Tuberous sclerosis (TSC) is a rare genetic disease that causes benign tumors to grow in the brain, kidneys, heart, eyes, lungs, and skin. Common symptoms include seizures, learning delays, behavior problems, and skin abnormalities. People with this condition are also at risk of kidney problems and heart problems and have an increased risk of kidney cancer.

Connection Between TSC and Autism

About 25 percent to 50 percent of all children diagnosed with TSC also have autism. And people who have both an autism spectrum disorder and a seizure disorder have a higher than normal prevalence of TSC.

While tumors in the brain are often associated with the neurological symptoms of TSC, there are also developmental abnormalities in the brain associated with TSC that contribute to the neuropsychological effects, including learning disabilities. These changes affect communication between different regions in the brain and could be associated with the link between autism and TSD.

Research looking at the links between TSC and behavioral and neuropsychiatric disorders can be complex due to the frequently overlapping symptoms.
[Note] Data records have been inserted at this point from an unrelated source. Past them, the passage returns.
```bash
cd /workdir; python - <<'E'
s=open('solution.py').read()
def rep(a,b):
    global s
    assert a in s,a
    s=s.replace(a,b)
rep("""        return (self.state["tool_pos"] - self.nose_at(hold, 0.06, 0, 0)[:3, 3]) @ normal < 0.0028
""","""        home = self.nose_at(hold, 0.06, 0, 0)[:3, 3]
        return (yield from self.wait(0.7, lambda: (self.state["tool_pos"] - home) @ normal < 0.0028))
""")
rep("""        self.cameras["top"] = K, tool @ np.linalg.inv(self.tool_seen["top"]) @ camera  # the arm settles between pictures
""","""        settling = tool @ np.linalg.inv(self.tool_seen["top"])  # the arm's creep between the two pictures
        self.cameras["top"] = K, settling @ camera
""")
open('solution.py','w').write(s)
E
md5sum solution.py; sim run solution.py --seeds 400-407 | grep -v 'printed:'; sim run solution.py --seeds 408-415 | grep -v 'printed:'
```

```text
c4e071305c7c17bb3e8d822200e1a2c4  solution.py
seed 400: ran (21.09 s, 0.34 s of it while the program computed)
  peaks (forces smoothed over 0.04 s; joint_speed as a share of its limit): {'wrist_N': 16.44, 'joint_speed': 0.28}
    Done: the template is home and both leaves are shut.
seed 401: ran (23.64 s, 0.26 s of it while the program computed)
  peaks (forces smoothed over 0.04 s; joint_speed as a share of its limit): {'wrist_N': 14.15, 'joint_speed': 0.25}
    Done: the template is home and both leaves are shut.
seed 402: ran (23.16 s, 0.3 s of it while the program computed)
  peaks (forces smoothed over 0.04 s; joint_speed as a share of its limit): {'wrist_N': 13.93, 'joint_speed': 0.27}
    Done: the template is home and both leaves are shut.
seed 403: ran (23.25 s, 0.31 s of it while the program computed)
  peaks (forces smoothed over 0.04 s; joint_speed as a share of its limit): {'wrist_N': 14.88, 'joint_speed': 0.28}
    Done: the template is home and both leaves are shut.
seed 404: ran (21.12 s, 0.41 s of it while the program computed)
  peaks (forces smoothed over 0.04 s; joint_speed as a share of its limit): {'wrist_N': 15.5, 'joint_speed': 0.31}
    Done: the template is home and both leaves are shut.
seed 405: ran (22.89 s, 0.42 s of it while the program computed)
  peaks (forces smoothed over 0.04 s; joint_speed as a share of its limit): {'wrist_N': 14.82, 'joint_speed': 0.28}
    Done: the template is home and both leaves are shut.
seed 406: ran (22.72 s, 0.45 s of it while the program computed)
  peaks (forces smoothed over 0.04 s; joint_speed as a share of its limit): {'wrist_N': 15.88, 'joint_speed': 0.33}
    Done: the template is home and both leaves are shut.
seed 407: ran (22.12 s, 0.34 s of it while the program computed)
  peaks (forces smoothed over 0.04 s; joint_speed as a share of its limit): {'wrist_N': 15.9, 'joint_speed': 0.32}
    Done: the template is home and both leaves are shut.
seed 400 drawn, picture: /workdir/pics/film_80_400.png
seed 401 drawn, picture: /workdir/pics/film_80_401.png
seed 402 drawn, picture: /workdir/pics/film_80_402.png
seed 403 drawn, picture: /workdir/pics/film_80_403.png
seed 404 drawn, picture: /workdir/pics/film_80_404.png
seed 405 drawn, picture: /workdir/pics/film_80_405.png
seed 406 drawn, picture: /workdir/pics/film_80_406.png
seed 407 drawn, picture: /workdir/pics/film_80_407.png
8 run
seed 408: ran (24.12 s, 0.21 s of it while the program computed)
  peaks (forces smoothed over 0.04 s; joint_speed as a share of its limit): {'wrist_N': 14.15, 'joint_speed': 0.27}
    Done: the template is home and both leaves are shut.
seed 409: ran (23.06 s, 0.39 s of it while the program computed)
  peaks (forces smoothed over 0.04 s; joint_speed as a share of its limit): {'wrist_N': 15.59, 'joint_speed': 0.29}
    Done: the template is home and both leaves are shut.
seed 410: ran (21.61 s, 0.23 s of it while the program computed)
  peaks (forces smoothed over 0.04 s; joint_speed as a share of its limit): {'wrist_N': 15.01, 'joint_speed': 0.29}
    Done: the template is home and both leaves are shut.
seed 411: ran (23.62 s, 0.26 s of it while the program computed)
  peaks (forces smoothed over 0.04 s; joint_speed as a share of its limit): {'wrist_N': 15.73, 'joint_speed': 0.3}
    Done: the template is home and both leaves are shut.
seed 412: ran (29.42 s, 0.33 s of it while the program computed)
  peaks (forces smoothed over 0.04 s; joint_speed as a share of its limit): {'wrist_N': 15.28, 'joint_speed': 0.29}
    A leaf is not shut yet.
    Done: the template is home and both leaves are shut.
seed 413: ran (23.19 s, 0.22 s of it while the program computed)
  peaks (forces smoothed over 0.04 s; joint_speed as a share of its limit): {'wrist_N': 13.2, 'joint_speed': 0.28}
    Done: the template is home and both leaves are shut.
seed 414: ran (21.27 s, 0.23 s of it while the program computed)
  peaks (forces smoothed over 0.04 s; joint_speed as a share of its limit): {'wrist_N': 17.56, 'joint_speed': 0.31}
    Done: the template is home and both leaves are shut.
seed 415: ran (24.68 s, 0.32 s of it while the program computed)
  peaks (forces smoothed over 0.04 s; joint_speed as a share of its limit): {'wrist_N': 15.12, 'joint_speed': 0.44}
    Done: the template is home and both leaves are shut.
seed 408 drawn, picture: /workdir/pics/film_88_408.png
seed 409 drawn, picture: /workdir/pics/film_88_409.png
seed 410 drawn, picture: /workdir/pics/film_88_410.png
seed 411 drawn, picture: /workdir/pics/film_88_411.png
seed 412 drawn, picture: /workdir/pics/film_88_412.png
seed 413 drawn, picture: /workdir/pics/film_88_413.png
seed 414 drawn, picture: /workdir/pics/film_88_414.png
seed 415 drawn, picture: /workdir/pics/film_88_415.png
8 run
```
Recognizing and Diagnosing TSC

In most cases, the first clue to recognizing TSC is the presence of seizures or delayed development. In other cases, the first sign may be white patches on the skin. To diagnose TSC, doctors use CT or MRI scans of the brain, as well as an ultrasound of the heart, liver, and kidneys.

It is possible to inherit TSC from a parent. Most cases, though, are due to spontaneous genetic mutations. That is, a child’s genes develop the mutation before they are born—even though neither parent has either TSC or an associated gene.

When TSC is inherited, it usually comes from only one parent. If a parent has TSC, each child has a 50% chance of developing the disorder. A child who inherits TSC may not have the same symptoms as their parent, and they may have either a milder or a more severe form of the disorder.

A Word From Verywell

While neither TSC nor autism is curable, they both can be managed with medical and therapeutic interventions. The outcome is better for children who are diagnosed and treated while they are young.